John Carney é o primeiro nome a reter quando falamos de Flora and Son. Realizador e argumentista, conseguiu a proeza de juntar mais um filme envolvente no registo musical, depois de Once (2007), Begin Again (2013), e Sing Street (2019). Nas próprias palavras do realizador irlandês “Sing Street foi uma homenagem aos irmãos. Flora and Son é uma homenagem às mães”.
Flora (Eve Hewson) vive com o seu filho, Max (Orén Kinlan), num ambiente conturbado e instável. Um dia, Flora encontra uma guitarra no lixo, que traz consigo um possível elo de ligação entre mãe e filho.
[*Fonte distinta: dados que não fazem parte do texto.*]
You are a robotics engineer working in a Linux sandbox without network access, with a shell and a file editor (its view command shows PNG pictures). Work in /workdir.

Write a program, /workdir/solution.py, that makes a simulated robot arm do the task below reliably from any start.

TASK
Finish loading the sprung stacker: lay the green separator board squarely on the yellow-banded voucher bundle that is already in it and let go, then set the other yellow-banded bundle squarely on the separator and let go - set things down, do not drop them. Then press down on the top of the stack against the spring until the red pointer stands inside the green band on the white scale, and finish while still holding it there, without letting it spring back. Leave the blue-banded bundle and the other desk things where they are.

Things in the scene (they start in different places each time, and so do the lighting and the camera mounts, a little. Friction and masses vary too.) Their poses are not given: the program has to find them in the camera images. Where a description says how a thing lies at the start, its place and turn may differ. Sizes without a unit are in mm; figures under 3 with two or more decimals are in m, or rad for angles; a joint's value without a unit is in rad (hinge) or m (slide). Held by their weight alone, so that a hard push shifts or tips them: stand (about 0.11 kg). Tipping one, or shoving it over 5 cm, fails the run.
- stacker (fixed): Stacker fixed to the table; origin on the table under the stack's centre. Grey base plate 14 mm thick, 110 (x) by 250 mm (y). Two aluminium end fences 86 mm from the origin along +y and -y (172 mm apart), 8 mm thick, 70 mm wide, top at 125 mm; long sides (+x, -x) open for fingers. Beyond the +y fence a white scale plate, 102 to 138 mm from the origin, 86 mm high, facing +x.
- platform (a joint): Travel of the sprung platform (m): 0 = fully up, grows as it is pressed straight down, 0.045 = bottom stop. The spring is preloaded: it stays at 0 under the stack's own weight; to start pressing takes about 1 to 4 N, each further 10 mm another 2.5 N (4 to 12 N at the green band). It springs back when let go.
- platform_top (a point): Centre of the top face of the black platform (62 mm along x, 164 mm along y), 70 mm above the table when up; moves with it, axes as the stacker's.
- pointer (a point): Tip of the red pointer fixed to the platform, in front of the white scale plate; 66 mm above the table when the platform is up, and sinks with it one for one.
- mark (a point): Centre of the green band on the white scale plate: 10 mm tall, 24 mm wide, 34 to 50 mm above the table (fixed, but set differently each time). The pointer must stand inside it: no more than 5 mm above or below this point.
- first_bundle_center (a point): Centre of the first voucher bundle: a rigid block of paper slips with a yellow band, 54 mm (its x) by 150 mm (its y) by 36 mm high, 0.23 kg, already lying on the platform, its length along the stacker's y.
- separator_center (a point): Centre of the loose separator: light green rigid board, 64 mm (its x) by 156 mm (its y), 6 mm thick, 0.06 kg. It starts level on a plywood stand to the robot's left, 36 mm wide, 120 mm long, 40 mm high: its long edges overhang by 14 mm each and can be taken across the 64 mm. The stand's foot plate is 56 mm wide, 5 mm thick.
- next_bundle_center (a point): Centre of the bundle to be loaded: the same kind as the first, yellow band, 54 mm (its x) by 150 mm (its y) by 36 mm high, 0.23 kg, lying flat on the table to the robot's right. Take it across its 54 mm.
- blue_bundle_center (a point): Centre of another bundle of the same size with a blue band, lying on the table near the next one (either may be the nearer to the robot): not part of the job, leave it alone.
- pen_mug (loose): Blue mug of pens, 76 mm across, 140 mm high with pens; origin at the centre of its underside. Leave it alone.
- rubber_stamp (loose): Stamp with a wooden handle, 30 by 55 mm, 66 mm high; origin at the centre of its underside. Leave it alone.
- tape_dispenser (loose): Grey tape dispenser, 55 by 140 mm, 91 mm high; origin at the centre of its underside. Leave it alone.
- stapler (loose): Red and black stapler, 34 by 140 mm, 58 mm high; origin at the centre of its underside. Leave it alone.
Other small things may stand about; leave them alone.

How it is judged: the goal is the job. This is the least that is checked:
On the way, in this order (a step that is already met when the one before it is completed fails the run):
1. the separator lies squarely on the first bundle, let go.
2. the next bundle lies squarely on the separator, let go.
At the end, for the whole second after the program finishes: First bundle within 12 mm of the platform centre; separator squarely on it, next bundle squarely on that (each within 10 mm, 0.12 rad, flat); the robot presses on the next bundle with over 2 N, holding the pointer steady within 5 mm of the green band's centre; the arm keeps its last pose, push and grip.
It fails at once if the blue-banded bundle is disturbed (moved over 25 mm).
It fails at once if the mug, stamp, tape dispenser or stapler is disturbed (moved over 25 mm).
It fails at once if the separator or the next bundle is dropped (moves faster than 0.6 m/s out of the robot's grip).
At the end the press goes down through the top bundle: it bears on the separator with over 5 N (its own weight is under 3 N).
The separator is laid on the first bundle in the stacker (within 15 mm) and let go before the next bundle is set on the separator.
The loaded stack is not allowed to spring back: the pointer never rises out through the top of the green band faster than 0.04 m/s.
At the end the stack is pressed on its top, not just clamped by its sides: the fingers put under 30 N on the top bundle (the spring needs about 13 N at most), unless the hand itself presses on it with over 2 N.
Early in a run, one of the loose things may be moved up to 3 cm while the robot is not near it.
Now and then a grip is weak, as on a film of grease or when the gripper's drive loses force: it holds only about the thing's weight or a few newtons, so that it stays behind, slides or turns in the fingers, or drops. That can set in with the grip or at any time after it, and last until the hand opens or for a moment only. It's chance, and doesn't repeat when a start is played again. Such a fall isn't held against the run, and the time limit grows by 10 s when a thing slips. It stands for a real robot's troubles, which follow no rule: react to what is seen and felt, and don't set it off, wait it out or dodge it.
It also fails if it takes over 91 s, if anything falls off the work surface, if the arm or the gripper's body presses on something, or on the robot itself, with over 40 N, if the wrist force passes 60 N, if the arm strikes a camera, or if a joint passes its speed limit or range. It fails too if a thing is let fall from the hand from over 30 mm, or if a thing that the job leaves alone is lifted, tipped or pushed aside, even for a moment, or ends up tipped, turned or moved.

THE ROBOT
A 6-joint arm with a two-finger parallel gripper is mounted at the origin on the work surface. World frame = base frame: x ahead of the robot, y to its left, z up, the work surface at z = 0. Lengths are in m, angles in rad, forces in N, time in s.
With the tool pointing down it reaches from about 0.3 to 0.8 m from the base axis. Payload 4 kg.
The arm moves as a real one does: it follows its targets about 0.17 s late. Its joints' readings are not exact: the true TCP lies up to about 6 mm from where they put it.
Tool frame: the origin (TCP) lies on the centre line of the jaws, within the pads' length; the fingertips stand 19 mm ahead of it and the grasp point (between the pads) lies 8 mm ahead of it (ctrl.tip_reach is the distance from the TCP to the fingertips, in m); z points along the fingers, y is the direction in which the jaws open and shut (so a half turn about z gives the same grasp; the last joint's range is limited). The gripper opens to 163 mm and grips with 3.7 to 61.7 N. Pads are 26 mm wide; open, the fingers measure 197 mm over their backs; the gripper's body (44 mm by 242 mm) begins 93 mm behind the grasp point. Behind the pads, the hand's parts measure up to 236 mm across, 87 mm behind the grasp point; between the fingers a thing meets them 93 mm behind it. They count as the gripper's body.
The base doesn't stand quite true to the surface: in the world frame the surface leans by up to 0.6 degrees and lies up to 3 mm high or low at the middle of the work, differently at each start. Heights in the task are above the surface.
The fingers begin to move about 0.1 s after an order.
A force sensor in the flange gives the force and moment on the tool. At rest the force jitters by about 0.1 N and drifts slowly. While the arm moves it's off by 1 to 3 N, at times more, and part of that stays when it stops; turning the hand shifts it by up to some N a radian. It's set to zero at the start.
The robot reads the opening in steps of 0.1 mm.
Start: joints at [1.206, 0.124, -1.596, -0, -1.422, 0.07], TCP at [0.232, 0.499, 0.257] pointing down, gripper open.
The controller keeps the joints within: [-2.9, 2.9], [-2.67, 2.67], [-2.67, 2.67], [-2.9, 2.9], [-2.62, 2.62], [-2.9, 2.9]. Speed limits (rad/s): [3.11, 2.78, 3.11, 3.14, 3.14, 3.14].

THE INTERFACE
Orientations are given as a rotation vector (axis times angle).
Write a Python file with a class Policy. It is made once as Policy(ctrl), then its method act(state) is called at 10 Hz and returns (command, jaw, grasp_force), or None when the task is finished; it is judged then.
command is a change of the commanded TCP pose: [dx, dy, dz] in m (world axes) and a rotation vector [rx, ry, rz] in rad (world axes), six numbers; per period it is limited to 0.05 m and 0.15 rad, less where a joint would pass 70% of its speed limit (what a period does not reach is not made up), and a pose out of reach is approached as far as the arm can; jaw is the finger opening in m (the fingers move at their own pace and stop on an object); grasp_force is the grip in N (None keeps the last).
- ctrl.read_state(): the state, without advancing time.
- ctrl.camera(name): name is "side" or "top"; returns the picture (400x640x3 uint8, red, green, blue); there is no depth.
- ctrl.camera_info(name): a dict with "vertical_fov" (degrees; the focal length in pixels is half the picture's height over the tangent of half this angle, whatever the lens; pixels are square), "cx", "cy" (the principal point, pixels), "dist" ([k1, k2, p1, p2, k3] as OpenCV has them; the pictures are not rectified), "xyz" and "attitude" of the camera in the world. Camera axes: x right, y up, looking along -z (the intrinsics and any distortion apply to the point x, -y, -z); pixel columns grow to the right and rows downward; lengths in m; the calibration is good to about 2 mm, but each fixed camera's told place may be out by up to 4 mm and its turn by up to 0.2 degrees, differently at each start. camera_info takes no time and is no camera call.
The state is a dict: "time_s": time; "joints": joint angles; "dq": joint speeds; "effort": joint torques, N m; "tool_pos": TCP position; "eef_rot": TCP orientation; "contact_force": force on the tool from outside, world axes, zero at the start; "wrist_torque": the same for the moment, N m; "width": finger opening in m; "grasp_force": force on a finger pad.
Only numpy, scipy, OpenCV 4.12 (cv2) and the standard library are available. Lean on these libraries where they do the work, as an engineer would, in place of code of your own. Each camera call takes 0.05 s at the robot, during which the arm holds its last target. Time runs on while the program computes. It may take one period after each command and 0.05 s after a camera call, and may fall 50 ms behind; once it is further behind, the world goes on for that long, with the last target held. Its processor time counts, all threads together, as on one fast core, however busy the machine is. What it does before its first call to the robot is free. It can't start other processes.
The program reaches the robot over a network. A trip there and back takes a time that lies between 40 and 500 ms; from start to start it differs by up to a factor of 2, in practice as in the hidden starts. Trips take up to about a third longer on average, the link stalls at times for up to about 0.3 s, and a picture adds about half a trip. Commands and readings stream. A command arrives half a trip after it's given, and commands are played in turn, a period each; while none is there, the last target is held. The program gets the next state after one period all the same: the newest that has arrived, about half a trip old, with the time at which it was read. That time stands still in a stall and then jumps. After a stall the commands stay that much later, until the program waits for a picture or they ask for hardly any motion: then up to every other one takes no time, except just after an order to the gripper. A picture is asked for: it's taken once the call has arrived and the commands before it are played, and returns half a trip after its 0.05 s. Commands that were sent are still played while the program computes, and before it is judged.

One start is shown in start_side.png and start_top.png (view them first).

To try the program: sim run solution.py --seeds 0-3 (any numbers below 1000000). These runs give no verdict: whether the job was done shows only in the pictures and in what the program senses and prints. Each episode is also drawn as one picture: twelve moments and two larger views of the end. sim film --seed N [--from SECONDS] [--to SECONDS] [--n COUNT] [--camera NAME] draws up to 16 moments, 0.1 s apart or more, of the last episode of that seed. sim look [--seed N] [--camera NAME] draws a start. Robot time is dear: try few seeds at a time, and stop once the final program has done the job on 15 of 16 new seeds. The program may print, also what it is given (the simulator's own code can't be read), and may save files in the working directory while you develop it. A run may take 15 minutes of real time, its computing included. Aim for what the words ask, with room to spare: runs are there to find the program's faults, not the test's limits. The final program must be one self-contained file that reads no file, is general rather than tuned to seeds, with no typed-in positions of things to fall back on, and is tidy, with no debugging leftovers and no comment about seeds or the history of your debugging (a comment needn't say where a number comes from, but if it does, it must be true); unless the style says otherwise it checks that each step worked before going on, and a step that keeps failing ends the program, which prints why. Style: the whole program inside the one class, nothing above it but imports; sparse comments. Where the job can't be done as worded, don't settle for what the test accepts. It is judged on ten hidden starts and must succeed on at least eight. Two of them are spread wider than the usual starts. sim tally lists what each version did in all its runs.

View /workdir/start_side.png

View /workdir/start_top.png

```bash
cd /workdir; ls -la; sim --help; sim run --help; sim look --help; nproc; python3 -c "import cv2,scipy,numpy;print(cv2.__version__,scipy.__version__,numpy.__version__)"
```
Dublin é a cidade onde toda a trama se passa (à excepção de L.A. via zoom), e pode dizer-se que é uma personagem nesta história. Tal como em Sing Street, John Carney capta a essência do que imaginamos de Dublin, na forma crua e desbocada como falam os seus habitantes, o que provoca situações constrangedoras mas também engraçadas. Flora é a pessoa ideal para representar isso mesmo, numa performance imaculada de Eve Hewson. A actriz está num ponto de ebulição na sua carreira, e pode ter dado aqui um passo para a vermos com mais frequência no grande ecrã. Todas as nuances estão lá: uma mulher que engravidou aos 17 e por isso se sentiu privada de viver os seus “vintes” como bem queria, o apego por Max mesmo que maioritariamente demonstrado da pior maneira, a mulher que se sente carente, que ainda não esqueceu o marido, mas sobretudo, a mãe que debaixo de toda a frustração, está preocupada com o filho.
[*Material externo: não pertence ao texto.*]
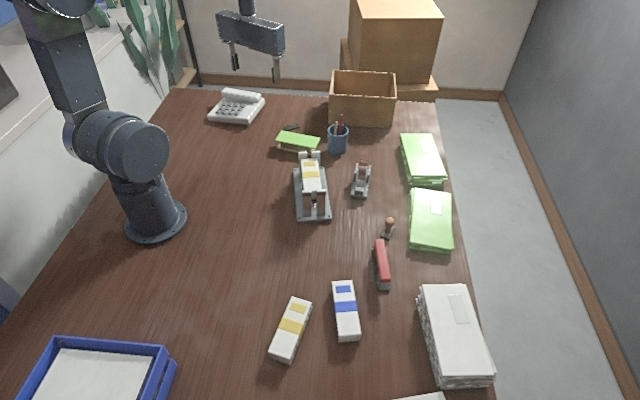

Orén Kinlan, um jovem de 16 anos, naquele que é o seu primeiro grande papel, faz tudo parecer simples. O seu Max é um rapaz à deriva, mas sem nunca nos dar a sensação de ser um caso perdido, há algo no seu olhar que nos chama para a expressão “é um bom miúdo, só está a passar por uma fase complicada”. Joseph Gordon Levitt surge na história para levar Flora até à sua melhor versão, e no filme para o ajudar a vender. Grande parte das suas cenas são passadas num ecrã do computador, enquanto está sentado com uma guitarra, mas todos os momentos do seu Jeff são de um tremendo charme, e contribuem fortemente para a emoção de alegria que sentimos quando ele e Flora cantam juntos, e para nos relembrar que a música consegue ser um fio invisível que nos liga à vida uns dos outros, além da nossa.
O tom do filme é sempre coerente, os assuntos tratados no enredo são duros e pesados, mas nunca sentimos esse peso na mente (ou nos olhos), sem que para isso se destrate ou desvalorize a seriedade dos mesmos assuntos. Há comédia na sinceridade das palavras menos simpáticas trocadas entre pessoas que se amam, ou na aniquilação de filtros e do politicamente correcto. Somos levados do riso à lágrima no canto do olho, e em momento algum precisam de nos agarrar pelo braço para isso. Vamos de livre e espontânea vontade, porque queremos conhecer melhor estas pessoas, e ouvir mais música que nos faz acreditar que nós também nos podemos expressar através de um instrumento e escrita.
Flora and Son é mais uma preciosidade da mente de John Carney; uma nova melodia para os nossos olhos e ouvidos, com uma camada materna não ortodoxa mas que nos atinge no ponto certo. Tem alma, verdade, elenco à altura do argumento, e música agradável. Não sei qual será o destino do filme a nível de lucro e mediatismo, no entanto de qualquer das formas, quem o visualizar ficará com as personagens consigo para lá dos créditos finais.